К исходу сентября приехал наш хозяин, Вернее, только их. Два ужаса дрожат, Склоняясь перед тем, кто так и не узнает, Какие дом и сад ему принадлежат.
А там было изумительно. Помнишь, мы сделали оранжевую такую занавеску, абажур изумительный? Я его страшно любила. Огурцы малосольные я научилась делать очень быстро. Теперь я забыла, но малосольные огурцы бывают только в определенный сезон, потом соленые только, правильно? Или теперь продают. В общем, это все сильные впечатления. Там были яблони, и в августе так просто грохотало – о крышу яблоки падали. Стихотворение помнишь? “Ночь упаданья яблок”. Это был август 1981 года.
…Баба Маня рассказывала, что было при немцах, когда Таруса была оккупирована. Какие-то свои поступки того времени она считала за ужасный грех, говорила: “Такие у меня грехи, можно я тебе скажу?” – “Расскажите, расскажите, баба Маня, я не верю, вы не грешный человек”.
Она рассказывала: “Когда немцы въехали, они появились на таких огромных, очень сытых, очень ухоженных гнедых. Вот я смотрела на них и думала, какие же кони, какие кони! Кто они такие, какие у них кони. Хотя они враги – я знала это”.

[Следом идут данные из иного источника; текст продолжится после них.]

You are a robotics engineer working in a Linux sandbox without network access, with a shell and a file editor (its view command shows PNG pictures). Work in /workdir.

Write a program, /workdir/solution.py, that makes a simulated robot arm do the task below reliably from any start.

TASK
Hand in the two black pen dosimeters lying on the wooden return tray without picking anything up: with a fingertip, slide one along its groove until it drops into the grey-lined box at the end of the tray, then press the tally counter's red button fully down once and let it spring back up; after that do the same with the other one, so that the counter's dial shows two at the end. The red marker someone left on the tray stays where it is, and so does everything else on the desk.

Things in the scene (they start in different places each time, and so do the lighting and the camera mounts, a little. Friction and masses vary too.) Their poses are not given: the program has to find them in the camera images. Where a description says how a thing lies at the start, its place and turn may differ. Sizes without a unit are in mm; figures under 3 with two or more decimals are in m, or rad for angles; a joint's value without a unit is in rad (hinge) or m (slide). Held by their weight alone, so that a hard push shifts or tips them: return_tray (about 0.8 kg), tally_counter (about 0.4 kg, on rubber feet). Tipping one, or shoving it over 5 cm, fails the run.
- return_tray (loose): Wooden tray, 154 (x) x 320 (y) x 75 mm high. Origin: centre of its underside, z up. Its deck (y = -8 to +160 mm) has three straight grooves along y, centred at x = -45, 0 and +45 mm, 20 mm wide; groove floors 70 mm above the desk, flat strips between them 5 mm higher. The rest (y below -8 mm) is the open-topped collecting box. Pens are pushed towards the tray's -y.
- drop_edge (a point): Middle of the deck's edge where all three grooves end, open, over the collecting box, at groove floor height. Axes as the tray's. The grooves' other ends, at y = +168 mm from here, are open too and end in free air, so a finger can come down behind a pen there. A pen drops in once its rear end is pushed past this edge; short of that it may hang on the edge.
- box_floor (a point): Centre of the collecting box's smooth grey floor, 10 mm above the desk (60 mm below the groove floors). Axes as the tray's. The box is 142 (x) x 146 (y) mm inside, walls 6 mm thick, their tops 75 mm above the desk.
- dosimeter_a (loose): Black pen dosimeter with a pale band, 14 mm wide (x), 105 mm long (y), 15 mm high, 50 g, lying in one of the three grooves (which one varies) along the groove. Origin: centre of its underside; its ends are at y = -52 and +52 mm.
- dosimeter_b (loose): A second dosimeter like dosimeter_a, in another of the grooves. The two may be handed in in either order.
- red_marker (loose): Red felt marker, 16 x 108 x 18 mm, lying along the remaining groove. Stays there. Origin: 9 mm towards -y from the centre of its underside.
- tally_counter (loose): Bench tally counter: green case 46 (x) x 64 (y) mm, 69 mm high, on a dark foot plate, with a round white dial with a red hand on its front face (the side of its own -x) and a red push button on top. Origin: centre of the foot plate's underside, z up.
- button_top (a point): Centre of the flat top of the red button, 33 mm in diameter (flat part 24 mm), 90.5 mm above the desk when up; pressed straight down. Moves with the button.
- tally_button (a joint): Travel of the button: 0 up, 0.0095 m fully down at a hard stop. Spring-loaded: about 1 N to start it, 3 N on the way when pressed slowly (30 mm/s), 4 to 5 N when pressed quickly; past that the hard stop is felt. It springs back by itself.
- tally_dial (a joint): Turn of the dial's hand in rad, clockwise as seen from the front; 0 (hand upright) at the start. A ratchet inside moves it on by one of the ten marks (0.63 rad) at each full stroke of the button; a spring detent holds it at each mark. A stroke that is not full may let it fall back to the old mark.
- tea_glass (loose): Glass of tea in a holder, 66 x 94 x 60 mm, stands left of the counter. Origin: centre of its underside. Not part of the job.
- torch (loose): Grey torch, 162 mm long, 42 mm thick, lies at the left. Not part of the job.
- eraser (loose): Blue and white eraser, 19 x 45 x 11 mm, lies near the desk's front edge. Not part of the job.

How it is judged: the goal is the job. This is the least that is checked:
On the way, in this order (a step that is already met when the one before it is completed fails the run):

И вот эти враги поселились у бабы Мани в маленькой избушке. Она говорит: “Вот и это мой грех, наверное, я их ненавидела, враги, а они то детей подкармливают шоколадом, то еще что. Я же не могу запретить, детей-то жалко, а сама думаю, что они враги”.
Немцы ее не обижали, только все время говорили: “Мамка, яйко!”
И она варила на конфорке самовара, или они сами варили.
Она и говорила: “Я думаю вот так, что я такая греховодница, грешница, что я врагов-то не гоню, я им яйца даю, они самоваром умеют пользоваться, самовар им очень нравился. Ну, там чай, яйцо только на конфорке три с половиной минуты варят. А второй грех я тебе скажу, но, наверное, ты скажешь, что это ужасно, у них, конечно, шнапс был, у этих у немцев, и они его пили, и как-то напились этого своего шнапса, а то ли у них дым исходил от самовара, то ли от печки дым шел, стоял чад смертельный, все могли угореть. Что же было делать? Я пришла, их растолкала, а сама окна открыла. Ужасно, грех, да?”
Я говорю: “Да нет, что вы, это не грех. Они, может, и убийцы, но мы не убийцы, вот так”.
Россельсы
Б.А.: …Я не знала, что водку можно пить с тоником.
Б.М.: Можно, очень хорошо.
Б.А.: Неужели? Мне не доводилось. Ты помнишь “Гусиный паркер”? Любимое стихотворение Ляли и Володи Россельсов. “Плоть от плоти сограждан усталых…”
Б.М.: Оно начинается “Это я – человек-невеличка”. Им ты его и посвятила, Россельсам. Россельсы – это же целая эпоха в твоей и в нашей жизни. Они очень все-таки старались помогать нам.
Жена литературоведа сама литературовед…
Б.А.: Жена литературоведа, сама литературовед… Володя еще Грином занимался, очень хорошо, и полезно, и благородно, а Ляля – потому они и были богаты, – Ляля переводила неустанно, переводила для переизданий “И один в поле воин” с украинского, книга была нарасхват, я никогда не читала. Про шпионов, что ли? Один был, который побеждал всех. Потом, как только издания все прекратились, дачу пришлось продать, квартиру разделить. Ты помнишь, как мы хоронили бедную Лялю, мне трудно было говорить, но все сказали, что надо говорить, все это очень тяжело, но такова жизнь.
Хрустальная слеза
Б.А.: Нечаянно вспомнила Завадского. …Так по жизни я с ним не встречалась, а меня пригласили, когда уже я была весьма так приглашаема. Пригласили выступать после спектакля в театре Моссовета в гостиной. Ну, собралась изящная актерская публика, Завадский Юрий Александрович был и Любовь Орлова, и такой был чуть пригашенный свет в гостиной. Ну, конечно, я ее знала, как артистку знаменитую, в этом пригашенном свете она мне показалась очень нежной, очень красивой.